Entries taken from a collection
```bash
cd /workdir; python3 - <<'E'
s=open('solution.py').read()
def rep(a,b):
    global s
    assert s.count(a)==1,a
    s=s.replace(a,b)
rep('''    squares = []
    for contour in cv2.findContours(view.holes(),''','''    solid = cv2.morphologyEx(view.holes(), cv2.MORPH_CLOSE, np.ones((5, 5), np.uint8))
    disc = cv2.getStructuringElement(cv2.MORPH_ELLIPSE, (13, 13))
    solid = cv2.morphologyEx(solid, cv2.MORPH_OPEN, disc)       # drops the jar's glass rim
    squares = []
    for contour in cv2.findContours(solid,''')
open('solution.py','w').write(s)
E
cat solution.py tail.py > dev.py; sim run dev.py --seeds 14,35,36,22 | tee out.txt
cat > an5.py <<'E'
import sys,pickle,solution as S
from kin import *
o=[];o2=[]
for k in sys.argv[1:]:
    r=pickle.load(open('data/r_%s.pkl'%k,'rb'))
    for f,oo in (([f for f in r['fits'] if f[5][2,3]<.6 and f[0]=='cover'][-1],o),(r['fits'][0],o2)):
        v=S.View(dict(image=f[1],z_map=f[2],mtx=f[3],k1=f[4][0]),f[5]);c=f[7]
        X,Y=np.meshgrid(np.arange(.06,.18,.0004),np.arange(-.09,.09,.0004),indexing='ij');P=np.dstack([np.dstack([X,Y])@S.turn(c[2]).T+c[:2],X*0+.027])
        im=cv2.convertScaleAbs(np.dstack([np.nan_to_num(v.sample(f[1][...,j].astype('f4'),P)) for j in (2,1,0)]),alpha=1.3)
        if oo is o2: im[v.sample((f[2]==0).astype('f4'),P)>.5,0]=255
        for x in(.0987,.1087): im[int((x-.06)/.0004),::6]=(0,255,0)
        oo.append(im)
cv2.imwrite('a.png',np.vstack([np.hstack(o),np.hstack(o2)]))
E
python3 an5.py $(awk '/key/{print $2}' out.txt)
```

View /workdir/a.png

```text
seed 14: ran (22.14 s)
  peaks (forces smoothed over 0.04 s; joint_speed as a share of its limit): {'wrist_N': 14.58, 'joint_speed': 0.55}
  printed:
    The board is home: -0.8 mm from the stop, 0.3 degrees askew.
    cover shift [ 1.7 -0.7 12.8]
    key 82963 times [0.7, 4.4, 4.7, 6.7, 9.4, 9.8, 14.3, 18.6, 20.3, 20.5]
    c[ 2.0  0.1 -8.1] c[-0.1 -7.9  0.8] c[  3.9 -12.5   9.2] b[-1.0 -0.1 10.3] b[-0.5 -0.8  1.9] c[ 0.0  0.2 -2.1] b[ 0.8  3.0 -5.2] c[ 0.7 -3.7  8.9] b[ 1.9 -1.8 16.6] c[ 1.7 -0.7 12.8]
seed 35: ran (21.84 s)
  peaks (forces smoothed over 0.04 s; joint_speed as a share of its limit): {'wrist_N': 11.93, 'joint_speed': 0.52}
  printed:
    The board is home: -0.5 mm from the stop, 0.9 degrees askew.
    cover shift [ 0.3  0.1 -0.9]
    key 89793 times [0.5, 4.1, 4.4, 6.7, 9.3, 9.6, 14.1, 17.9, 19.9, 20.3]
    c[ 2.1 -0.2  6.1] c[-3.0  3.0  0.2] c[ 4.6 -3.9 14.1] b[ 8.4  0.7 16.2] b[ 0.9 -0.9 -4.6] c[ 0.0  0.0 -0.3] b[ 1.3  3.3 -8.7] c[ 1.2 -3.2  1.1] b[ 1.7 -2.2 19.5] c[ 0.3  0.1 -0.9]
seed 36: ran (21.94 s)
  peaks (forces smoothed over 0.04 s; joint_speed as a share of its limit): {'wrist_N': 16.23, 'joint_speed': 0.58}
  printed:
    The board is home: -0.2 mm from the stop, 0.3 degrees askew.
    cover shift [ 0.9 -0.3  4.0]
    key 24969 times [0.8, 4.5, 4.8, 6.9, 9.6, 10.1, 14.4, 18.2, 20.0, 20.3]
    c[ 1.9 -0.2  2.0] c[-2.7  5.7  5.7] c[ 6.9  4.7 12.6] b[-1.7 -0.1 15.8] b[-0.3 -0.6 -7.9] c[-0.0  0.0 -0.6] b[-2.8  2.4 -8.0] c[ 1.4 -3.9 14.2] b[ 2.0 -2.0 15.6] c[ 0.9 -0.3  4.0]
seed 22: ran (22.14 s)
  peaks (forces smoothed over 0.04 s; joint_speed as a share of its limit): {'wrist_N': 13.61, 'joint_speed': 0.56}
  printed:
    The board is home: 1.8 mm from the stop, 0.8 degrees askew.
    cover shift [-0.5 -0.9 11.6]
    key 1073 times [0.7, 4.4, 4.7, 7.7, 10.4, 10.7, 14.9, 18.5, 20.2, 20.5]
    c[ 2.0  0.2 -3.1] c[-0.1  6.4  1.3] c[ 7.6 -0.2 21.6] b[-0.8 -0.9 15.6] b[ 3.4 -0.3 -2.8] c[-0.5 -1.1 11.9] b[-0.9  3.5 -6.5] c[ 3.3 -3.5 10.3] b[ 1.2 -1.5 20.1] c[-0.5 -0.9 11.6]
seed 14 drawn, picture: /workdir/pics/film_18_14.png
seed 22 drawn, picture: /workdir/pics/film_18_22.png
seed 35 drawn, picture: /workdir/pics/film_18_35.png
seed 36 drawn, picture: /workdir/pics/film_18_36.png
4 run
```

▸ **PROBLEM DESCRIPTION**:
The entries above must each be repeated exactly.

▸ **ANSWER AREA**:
```bash
cd /workdir; python3 - <<'E'
s=open('solution.py').read()
def rep(a,b):
    global s
    assert s.count(a)==1,a
    s=s.replace(a,b)
rep('''    squares = []
    for contour in cv2.findContours(view.holes(),''','''    solid = cv2.morphologyEx(view.holes(), cv2.MORPH_CLOSE, np.ones((5, 5), np.uint8))
    disc = cv2.getStructuringElement(cv2.MORPH_ELLIPSE, (13, 13))
    solid = cv2.morphologyEx(solid, cv2.MORPH_OPEN, disc)       # drops the jar's glass rim
    squares = []
    for contour in cv2.findContours(solid,''')
open('solution.py','w').write(s)
E
cat solution.py tail.py > dev.py; sim run dev.py --seeds 14,35,36,22 | tee out.txt
cat > an5.py <<'E'
import sys,pickle,solution as S
from kin import *
o=[];o2=[]
for k in sys.argv[1:]:
    r=pickle.load(open('data/r_%s.pkl'%k,'rb'))
    for f,oo in (([f for f in r['fits'] if f[5][2,3]<.6 and f[0]=='cover'][-1],o),(r['fits'][0],o2)):
        v=S.View(dict(image=f[1],z_map=f[2],mtx=f[3],k1=f[4][0]),f[5]);c=f[7]
        X,Y=np.meshgrid(np.arange(.06,.18,.0004),np.arange(-.09,.09,.0004),indexing='ij');P=np.dstack([np.dstack([X,Y])@S.turn(c[2]).T+c[:2],X*0+.027])
        im=cv2.convertScaleAbs(np.dstack([np.nan_to_num(v.sample(f[1][...,j].astype('f4'),P)) for j in (2,1,0)]),alpha=1.3)
        if oo is o2: im[v.sample((f[2]==0).astype('f4'),P)>.5,0]=255
        for x in(.0987,.1087): im[int((x-.06)/.0004),::6]=(0,255,0)
        oo.append(im)
cv2.imwrite('a.png',np.vstack([np.hstack(o),np.hstack(o2)]))
E
python3 an5.py $(awk '/key/{print $2}' out.txt)
```

View /workdir/a.png

```text
seed 14: ran (22.14 s)
  peaks (forces smoothed over 0.04 s; joint_speed as a share of its limit): {'wrist_N': 14.58, 'joint_speed': 0.55}
  printed:
    The board is home: -0.8 mm from the stop, 0.3 degrees askew.
    cover shift [ 1.7 -0.7 12.8]
    key 82963 times [0.7, 4.4, 4.7, 6.7, 9.4, 9.8, 14.3, 18.6, 20.3, 20.5]
    c[ 2.0  0.1 -8.1] c[-0.1 -7.9  0.8] c[  3.9 -12.5   9.2] b[-1.0 -0.1 10.3] b[-0.5 -0.8  1.9] c[ 0.0  0.2 -2.1] b[ 0.8  3.0 -5.2] c[ 0.7 -3.7  8.9] b[ 1.9 -1.8 16.6] c[ 1.7 -0.7 12.8]
seed 35: ran (21.84 s)
  peaks (forces smoothed over 0.04 s; joint_speed as a share of its limit): {'wrist_N': 11.93, 'joint_speed': 0.52}
  printed:
    The board is home: -0.5 mm from the stop, 0.9 degrees askew.
    cover shift [ 0.3  0.1 -0.9]
    key 89793 times [0.5, 4.1, 4.4, 6.7, 9.3, 9.6, 14.1, 17.9, 19.9, 20.3]
    c[ 2.1 -0.2  6.1] c[-3.0  3.0  0.2] c[ 4.6 -3.9 14.1] b[ 8.4  0.7 16.2] b[ 0.9 -0.9 -4.6] c[ 0.0  0.0 -0.3] b[ 1.3  3.3 -8.7] c[ 1.2 -3.2  1.1] b[ 1.7 -2.2 19.5] c[ 0.3  0.1 -0.9]
seed 36: ran (21.94 s)
  peaks (forces smoothed over 0.04 s; joint_speed as a share of its limit): {'wrist_N': 16.23, 'joint_speed': 0.58}
  printed:
    The board is home: -0.2 mm from the stop, 0.3 degrees askew.
    cover shift [ 0.9 -0.3  4.0]
    key 24969 times [0.8, 4.5, 4.8, 6.9, 9.6, 10.1, 14.4, 18.2, 20.0, 20.3]
    c[ 1.9 -0.2  2.0] c[-2.7  5.7  5.7] c[ 6.9  4.7 12.6] b[-1.7 -0.1 15.8] b[-0.3 -0.6 -7.9] c[-0.0  0.0 -0.6] b[-2.8  2.4 -8.0] c[ 1.4 -3.9 14.2] b[ 2.0 -2.0 15.6] c[ 0.9 -0.3  4.0]
seed 22: ran (22.14 s)
  peaks (forces smoothed over 0.04 s; joint_speed as a share of its limit): {'wrist_N': 13.61, 'joint_speed': 0.56}
  printed:
    The board is home: 1.8 mm from the stop, 0.8 degrees askew.
    cover shift [-0.5 -0.9 11.6]
    key 1073 times [0.7, 4.4, 4.7, 7.7, 10.4, 10.7, 14.9, 18.5, 20.2, 20.5]
    c[ 2.0  0.2 -3.1] c[-0.1  6.4  1.3] c[ 7.6 -0.2 21.6] b[-0.8 -0.9 15.6] b[ 3.4 -0.3 -2.8] c[-0.5 -1.1 11.9] b[-0.9  3.5 -6.5] c[ 3.3 -3.5 10.3] b[ 1.2 -1.5 20.1] c[-0.5 -0.9 11.6]
seed 14 drawn, picture: /workdir/pics/film_18_14.png
seed 22 drawn, picture: /workdir/pics/film_18_22.png
seed 35 drawn, picture: /workdir/pics/film_18_35.png
seed 36 drawn, picture: /workdir/pics/film_18_36.png
4 run
```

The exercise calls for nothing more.